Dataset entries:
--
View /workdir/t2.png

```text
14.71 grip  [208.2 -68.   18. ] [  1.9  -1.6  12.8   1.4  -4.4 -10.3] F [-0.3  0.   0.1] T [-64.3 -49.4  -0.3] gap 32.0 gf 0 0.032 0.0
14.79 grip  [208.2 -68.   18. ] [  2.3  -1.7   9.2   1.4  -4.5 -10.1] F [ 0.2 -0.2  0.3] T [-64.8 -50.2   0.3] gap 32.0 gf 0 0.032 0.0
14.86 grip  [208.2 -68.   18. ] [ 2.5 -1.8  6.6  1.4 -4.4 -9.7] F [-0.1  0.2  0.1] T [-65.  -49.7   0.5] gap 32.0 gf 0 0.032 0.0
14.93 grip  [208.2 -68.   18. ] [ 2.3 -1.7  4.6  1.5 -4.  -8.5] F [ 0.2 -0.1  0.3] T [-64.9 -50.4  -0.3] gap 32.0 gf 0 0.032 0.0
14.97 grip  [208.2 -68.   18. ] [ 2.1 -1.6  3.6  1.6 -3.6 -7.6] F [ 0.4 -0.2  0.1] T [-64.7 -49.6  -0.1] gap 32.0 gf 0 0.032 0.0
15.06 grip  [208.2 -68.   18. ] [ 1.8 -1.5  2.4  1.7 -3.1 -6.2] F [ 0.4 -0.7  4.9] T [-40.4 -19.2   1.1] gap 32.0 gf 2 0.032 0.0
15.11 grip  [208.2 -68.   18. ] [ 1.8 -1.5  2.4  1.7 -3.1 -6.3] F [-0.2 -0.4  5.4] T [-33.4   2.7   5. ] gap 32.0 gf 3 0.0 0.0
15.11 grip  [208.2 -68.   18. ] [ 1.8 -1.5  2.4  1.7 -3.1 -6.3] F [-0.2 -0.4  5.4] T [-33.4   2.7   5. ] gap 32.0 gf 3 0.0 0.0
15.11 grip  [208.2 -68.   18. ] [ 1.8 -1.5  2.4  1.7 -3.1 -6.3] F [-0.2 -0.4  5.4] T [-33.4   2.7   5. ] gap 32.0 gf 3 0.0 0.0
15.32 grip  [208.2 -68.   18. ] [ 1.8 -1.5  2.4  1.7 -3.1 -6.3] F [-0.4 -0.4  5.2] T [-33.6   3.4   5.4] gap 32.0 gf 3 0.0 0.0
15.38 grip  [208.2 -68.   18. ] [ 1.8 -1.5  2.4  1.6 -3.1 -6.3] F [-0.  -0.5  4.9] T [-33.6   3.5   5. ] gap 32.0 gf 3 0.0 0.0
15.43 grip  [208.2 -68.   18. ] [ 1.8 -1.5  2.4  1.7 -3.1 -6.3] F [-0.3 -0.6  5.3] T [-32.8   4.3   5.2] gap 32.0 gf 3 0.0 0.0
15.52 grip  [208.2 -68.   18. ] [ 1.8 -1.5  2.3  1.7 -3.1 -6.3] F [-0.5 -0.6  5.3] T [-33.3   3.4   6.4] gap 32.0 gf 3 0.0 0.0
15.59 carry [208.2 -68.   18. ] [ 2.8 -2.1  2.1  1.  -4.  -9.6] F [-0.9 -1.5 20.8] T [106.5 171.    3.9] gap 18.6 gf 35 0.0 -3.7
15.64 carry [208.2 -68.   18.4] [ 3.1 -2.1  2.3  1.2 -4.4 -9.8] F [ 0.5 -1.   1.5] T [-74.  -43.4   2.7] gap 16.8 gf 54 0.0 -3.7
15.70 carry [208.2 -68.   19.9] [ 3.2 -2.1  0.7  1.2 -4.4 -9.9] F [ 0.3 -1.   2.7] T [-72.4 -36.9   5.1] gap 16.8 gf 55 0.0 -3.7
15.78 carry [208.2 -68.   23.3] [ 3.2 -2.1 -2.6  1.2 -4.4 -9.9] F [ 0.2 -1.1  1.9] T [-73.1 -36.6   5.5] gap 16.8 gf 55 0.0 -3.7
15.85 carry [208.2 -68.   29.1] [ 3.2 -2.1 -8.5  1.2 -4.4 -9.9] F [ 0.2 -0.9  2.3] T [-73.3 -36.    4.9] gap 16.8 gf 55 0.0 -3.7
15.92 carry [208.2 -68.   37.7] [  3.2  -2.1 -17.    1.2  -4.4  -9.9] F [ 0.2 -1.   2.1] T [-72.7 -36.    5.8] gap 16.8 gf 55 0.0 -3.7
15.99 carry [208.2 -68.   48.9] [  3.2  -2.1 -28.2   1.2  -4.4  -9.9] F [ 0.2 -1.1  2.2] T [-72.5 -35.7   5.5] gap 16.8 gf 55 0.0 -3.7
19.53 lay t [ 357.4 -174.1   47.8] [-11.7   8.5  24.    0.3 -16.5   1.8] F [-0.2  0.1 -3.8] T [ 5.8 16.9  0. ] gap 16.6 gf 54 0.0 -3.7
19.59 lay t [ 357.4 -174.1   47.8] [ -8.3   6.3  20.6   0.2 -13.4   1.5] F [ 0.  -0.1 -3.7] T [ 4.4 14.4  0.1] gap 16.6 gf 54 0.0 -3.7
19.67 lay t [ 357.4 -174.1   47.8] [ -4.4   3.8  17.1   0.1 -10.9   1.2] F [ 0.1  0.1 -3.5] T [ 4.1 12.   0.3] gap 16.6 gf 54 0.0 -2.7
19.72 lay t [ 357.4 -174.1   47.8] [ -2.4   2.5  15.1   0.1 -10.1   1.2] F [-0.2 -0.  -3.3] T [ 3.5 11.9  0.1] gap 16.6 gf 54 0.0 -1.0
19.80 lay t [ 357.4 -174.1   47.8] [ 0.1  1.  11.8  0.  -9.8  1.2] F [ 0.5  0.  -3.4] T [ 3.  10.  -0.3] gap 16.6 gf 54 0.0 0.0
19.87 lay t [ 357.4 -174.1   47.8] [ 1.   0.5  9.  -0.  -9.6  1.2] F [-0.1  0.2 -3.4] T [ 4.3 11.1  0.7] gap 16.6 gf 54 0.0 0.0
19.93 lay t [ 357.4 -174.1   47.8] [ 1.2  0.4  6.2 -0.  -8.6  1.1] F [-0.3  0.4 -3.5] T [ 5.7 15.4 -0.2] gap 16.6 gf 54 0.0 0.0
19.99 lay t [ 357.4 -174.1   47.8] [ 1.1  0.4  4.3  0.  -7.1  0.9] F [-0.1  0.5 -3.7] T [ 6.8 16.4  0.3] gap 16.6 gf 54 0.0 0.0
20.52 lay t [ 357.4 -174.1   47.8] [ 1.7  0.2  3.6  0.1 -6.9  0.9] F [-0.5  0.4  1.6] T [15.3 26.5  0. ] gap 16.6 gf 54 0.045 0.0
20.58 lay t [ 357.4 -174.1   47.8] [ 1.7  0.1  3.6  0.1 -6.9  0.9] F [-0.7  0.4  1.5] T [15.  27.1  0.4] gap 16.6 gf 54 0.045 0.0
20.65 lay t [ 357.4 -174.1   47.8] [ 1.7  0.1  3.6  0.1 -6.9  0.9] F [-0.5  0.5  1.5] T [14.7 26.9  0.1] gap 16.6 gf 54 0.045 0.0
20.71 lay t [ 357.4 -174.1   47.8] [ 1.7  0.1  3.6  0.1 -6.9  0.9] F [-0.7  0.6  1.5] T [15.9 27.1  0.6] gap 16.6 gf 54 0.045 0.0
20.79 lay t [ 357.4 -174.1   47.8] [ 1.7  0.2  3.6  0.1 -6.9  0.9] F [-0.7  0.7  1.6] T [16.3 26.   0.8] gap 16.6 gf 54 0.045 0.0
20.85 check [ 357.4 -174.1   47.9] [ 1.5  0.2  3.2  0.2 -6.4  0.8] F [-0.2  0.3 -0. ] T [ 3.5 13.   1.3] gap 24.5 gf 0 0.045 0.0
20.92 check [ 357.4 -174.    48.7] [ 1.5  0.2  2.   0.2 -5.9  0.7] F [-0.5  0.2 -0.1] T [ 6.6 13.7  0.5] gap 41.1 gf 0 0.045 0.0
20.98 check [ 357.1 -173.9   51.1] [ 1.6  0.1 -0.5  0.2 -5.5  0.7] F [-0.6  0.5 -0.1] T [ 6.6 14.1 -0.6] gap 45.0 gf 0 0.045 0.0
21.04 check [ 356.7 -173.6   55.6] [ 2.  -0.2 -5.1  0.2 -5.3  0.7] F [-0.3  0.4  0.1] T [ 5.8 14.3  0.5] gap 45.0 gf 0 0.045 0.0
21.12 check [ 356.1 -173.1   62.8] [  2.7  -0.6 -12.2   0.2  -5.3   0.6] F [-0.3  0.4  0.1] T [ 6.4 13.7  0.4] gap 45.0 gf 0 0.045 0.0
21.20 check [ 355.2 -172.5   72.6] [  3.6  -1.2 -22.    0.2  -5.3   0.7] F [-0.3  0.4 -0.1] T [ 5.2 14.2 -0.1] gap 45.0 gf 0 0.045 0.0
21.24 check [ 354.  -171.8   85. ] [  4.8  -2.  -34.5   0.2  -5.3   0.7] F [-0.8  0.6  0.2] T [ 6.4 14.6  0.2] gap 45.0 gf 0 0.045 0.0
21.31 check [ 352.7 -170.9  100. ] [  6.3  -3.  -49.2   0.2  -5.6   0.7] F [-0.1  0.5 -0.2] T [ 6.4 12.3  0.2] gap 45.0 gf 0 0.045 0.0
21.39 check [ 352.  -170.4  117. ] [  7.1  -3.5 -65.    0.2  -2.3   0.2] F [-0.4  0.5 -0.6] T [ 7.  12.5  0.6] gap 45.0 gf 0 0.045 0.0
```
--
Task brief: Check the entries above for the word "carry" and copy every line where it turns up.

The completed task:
15.59 carry [208.2 -68.   18. ] [ 2.8 -2.1  2.1  1.  -4.  -9.6] F [-0.9 -1.5 20.8] T [106.5 171.    3.9] gap 18.6 gf 35 0.0 -3.7
15.64 carry [208.2 -68.   18.4] [ 3.1 -2.1  2.3  1.2 -4.4 -9.8] F [ 0.5 -1.   1.5] T [-74.  -43.4   2.7] gap 16.8 gf 54 0.0 -3.7
15.70 carry [208.2 -68.   19.9] [ 3.2 -2.1  0.7  1.2 -4.4 -9.9] F [ 0.3 -1.   2.7] T [-72.4 -36.9   5.1] gap 16.8 gf 55 0.0 -3.7
15.78 carry [208.2 -68.   23.3] [ 3.2 -2.1 -2.6  1.2 -4.4 -9.9] F [ 0.2 -1.1  1.9] T [-73.1 -36.6   5.5] gap 16.8 gf 55 0.0 -3.7
15.85 carry [208.2 -68.   29.1] [ 3.2 -2.1 -8.5  1.2 -4.4 -9.9] F [ 0.2 -0.9  2.3] T [-73.3 -36.    4.9] gap 16.8 gf 55 0.0 -3.7
15.92 carry [208.2 -68.   37.7] [  3.2  -2.1 -17.    1.2  -4.4  -9.9] F [ 0.2 -1.   2.1] T [-72.7 -36.    5.8] gap 16.8 gf 55 0.0 -3.7
15.99 carry [208.2 -68.   48.9] [  3.2  -2.1 -28.2   1.2  -4.4  -9.9] F [ 0.2 -1.1  2.2] T [-72.5 -35.7   5.5] gap 16.8 gf 55 0.0 -3.7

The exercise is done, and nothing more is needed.